摘要
大型建筑设施如大厦、桥梁、水坝等的安全与人们的生活息息相关。及时有效地杜绝建筑设施的安全隐患已成为全社会的共同需要。现有的各种混凝土无损检测手段受其单一的信息获取方式限制,往往只能对混凝土结构质量状况的某一方面进行评估,难以实现实时、长期监测。碳纤维法和光纤传感法可以对混凝土结构进行实时、在线地监测。但是利用碳纤维的压敏特性只能监测混凝土结构中有纤维分布的局部应力状况,且碳纤维对静态应力无响应,监测结果不全面。光纤传感法也存在着不少缺点,如光纤频带窄、设备费用昂贵等。
将压电敏感元件植入混凝土中,形成敏感模块,可以在大型建筑设施中扩展成任意分布的压电机敏混凝土系统。利用机敏系统可以感知混凝土结构的静、动态特性。这种结构混凝土监测方法具有实时、主动、长期监测的特点,且成本不高,易于维护,实用性较强。
论文的研究工作围绕着设计可用于大型混凝土结构实时、主动、长期健康监测的压电机敏系统的课题目标展开。首先通过对超声波在混凝土中的传播特性分析,归纳了利用压电机敏系统监测混凝土结构静、动态特性的思路,初步探讨了压电机敏混凝土静态特性监测的数学模型。
为了给压电元件提供多种类型的激励信号,根据直接数字合成原理,设计了利用数据采集卡和计算机实现DDS波形发生的虚拟仪器,并对生成波形的各方面性能进行了理论分析和实验研究,从理论和实验两个方面分析了这种波形发生方式所能取得的效果。
通过对压电元电-声换能的理论分析,得出在混凝土结构不被损毁的前提下,埋入混凝土中压电元的电-声换能特性不随混凝土结构所受静载荷的变化而变化,相应的测试实验验证了理论分析的结果。
将换能器等效为二端口网络,分析了不同声负载下换能器电-声、声-电换能效率的变化特点。分析表明,与空气负载相比,埋入混凝土后压电换能器的电-声换能效率提高、而声-电换能效率降低。仿真实验验证了分析结果,进一步得出换能器电-声-电两次换能的综合效率降低,并针对存在的问题提出了改善措施,改善后的仿真结果表明了这种是措施是有效的。
The security of huge buildings, such as mansions, bridges and dams has a close relationship with people's daily life. Preventing the disaster caused by the collapse of huge buildings from happening is very important. With the limits of information acquisition modes, the existing nondestructive detecting methods for structural concrete can only evaluate certain individual aspects of the structural concrete health. Furthermore, it is difficult to apply these methods to real-time long-term monitoring. The embedded carbon fibers or optical fibers can sense the qualities of concrete structures. However based on the pressure-sensitive effect, embedded carbon fibers can only sense the partial stress closely around. There are several defects of the monitoring method using embedded optical fiber sensors, such as the narrow frequency operation band of the sensors and the expensive cost of the instrument system.

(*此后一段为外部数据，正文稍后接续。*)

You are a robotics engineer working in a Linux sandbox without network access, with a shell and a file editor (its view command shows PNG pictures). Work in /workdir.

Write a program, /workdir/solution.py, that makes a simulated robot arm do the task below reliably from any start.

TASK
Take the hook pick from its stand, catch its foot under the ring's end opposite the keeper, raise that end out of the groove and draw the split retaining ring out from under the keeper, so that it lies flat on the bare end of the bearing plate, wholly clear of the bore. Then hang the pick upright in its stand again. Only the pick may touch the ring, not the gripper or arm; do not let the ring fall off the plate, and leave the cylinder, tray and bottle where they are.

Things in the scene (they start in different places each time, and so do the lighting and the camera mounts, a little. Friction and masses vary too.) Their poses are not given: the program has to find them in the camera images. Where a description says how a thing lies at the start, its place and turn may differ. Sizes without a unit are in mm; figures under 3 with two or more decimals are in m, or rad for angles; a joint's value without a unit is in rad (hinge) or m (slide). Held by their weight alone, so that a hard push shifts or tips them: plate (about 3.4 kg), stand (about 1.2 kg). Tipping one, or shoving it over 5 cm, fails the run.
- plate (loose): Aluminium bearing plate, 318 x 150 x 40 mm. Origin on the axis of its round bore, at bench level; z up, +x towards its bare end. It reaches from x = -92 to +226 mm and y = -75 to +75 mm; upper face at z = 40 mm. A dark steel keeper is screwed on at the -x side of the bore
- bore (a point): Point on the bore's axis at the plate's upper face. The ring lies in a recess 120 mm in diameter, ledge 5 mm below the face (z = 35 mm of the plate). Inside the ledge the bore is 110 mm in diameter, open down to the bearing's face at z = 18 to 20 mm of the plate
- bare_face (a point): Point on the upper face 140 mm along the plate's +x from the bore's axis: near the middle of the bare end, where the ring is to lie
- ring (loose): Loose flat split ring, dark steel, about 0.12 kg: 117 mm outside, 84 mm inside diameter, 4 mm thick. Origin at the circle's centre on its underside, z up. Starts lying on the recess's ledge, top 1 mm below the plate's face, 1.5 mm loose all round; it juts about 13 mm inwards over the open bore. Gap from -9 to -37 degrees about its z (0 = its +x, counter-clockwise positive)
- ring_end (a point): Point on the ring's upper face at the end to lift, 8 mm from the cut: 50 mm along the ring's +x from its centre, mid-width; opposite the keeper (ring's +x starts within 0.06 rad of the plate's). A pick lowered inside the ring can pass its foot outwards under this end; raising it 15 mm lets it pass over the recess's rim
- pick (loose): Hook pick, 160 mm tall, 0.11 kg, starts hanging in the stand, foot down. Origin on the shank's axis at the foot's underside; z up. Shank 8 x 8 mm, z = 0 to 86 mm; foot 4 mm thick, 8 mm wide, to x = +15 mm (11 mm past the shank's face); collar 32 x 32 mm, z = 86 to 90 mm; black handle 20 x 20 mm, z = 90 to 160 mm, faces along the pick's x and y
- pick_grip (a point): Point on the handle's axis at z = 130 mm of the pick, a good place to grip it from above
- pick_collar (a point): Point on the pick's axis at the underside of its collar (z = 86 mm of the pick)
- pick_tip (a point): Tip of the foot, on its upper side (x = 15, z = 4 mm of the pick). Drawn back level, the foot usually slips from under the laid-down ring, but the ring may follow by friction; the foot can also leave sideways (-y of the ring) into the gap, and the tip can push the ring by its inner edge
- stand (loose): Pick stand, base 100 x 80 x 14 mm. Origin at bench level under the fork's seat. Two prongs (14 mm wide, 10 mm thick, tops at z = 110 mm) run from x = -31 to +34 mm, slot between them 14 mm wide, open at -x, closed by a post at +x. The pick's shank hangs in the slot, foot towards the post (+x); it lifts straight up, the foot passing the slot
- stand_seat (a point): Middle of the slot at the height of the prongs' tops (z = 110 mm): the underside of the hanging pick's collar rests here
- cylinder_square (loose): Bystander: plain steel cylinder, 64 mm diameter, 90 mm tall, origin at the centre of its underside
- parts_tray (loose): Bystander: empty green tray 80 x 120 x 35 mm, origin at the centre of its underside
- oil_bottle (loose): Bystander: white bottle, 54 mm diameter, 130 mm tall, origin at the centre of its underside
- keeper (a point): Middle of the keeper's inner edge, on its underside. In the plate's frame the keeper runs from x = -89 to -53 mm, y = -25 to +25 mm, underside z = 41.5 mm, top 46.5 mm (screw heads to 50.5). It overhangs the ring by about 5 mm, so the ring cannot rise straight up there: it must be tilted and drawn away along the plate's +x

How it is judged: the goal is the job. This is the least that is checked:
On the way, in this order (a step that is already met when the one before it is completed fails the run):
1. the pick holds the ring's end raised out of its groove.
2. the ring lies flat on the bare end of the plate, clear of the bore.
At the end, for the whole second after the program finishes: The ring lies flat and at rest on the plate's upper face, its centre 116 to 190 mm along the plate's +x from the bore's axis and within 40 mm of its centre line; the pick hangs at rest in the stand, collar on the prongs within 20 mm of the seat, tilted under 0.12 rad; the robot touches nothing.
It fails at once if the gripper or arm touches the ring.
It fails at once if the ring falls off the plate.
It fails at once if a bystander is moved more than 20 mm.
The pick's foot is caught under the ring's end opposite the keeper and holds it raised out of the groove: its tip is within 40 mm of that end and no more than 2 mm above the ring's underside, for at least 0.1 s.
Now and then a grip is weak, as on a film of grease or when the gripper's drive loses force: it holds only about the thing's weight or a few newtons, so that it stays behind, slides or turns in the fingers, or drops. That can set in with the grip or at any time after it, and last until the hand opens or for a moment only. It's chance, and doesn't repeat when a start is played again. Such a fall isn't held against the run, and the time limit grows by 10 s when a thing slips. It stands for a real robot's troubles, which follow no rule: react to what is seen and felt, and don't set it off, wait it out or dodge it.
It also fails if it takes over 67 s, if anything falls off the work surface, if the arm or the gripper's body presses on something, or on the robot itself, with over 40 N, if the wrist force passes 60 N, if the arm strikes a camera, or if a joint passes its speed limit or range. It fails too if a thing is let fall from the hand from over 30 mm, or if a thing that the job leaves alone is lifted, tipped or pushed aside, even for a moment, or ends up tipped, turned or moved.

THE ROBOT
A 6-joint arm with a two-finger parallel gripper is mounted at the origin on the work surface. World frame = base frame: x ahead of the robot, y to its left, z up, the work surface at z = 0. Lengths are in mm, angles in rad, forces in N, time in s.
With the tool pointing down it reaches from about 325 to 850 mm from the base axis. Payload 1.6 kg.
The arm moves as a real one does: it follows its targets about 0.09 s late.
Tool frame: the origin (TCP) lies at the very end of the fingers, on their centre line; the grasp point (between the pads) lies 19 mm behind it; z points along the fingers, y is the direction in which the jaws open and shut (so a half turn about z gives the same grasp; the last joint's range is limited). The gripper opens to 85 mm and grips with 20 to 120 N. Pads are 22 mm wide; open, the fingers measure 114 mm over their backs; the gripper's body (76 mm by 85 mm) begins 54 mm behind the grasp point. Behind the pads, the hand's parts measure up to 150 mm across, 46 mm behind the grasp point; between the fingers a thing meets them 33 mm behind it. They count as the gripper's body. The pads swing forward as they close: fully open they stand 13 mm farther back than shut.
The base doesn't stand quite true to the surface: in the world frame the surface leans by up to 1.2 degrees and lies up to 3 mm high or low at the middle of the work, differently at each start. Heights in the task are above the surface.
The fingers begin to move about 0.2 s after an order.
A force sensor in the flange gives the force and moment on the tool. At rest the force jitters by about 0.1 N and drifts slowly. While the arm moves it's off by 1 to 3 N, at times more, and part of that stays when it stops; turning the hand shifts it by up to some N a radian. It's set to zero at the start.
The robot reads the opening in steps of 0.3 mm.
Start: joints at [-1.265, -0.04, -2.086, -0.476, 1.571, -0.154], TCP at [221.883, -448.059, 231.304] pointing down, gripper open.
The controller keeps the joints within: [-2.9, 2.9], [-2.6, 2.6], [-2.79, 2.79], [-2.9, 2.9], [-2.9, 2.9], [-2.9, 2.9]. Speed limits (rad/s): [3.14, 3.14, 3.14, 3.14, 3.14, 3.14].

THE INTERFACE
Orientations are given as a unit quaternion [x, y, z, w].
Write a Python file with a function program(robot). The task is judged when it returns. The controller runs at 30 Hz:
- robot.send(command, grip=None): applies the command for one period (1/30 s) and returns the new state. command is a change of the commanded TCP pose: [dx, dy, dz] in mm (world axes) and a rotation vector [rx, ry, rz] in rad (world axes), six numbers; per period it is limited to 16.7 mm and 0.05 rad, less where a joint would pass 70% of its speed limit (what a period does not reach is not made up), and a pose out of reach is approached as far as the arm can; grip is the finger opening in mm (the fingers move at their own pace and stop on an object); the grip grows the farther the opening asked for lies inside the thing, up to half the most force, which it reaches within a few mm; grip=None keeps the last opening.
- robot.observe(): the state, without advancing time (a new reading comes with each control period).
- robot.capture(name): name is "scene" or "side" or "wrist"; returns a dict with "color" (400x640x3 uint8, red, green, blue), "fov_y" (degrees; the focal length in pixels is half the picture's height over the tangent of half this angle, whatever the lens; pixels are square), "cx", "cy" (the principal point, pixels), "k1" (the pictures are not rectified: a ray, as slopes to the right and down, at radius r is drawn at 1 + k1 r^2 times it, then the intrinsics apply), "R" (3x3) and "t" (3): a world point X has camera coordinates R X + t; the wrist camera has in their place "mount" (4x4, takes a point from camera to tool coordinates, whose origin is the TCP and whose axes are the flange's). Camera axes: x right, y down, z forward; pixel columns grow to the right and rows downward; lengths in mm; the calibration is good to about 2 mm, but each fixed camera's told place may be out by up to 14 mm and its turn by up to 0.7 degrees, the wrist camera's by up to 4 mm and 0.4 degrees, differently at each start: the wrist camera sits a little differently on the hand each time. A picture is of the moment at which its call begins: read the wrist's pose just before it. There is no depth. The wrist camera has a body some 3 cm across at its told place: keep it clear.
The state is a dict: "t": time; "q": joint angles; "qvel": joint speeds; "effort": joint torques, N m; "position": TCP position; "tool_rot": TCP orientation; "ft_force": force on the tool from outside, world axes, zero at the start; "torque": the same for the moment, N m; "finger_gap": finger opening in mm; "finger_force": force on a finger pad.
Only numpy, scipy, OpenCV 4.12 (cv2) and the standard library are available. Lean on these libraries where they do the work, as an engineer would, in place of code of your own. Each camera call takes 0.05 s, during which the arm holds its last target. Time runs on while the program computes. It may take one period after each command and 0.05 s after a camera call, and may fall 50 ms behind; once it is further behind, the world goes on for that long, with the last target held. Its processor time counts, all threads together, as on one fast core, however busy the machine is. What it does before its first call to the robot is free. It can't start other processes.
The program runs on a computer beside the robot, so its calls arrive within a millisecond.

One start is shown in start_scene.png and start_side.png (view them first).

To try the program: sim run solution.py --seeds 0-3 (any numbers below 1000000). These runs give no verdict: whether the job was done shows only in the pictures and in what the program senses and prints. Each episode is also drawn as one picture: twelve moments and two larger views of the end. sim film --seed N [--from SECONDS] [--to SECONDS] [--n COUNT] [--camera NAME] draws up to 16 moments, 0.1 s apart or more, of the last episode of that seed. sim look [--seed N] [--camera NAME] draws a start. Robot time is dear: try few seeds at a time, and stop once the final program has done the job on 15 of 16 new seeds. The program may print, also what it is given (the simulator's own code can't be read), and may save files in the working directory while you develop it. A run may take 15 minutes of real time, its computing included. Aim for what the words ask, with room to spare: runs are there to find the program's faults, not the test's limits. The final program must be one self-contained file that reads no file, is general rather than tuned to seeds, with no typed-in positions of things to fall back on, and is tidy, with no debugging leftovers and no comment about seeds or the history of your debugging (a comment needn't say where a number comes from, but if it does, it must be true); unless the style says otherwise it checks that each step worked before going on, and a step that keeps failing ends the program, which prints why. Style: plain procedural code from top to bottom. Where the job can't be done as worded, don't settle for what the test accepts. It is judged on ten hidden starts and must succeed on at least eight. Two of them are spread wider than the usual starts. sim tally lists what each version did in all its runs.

Piezoelectric smart concrete system can be constructed by embedding piezoelectric transducers into concrete structures. It is possible to detect the active and inactive performances of structural concrete with the piezoelectric smart system. This method can realizes active, real-time, long-term monitoring and is noticeable for its characteristics of cheap, practical and great maintainability.
Our researches focus on designing a piezoelectric smart system for active, real-time, remote monitoring the health of huge buildings. Firstly, by analyzing ultrasonic propagation characteristics in concrete, the fundamentals of detecting structure's static and dynamic performances using piezoelectric smart system are summarized. According to the principles of piezoelectric smart concrete structure health monitoring, a mathematic model of monitor system for static performances is discussed.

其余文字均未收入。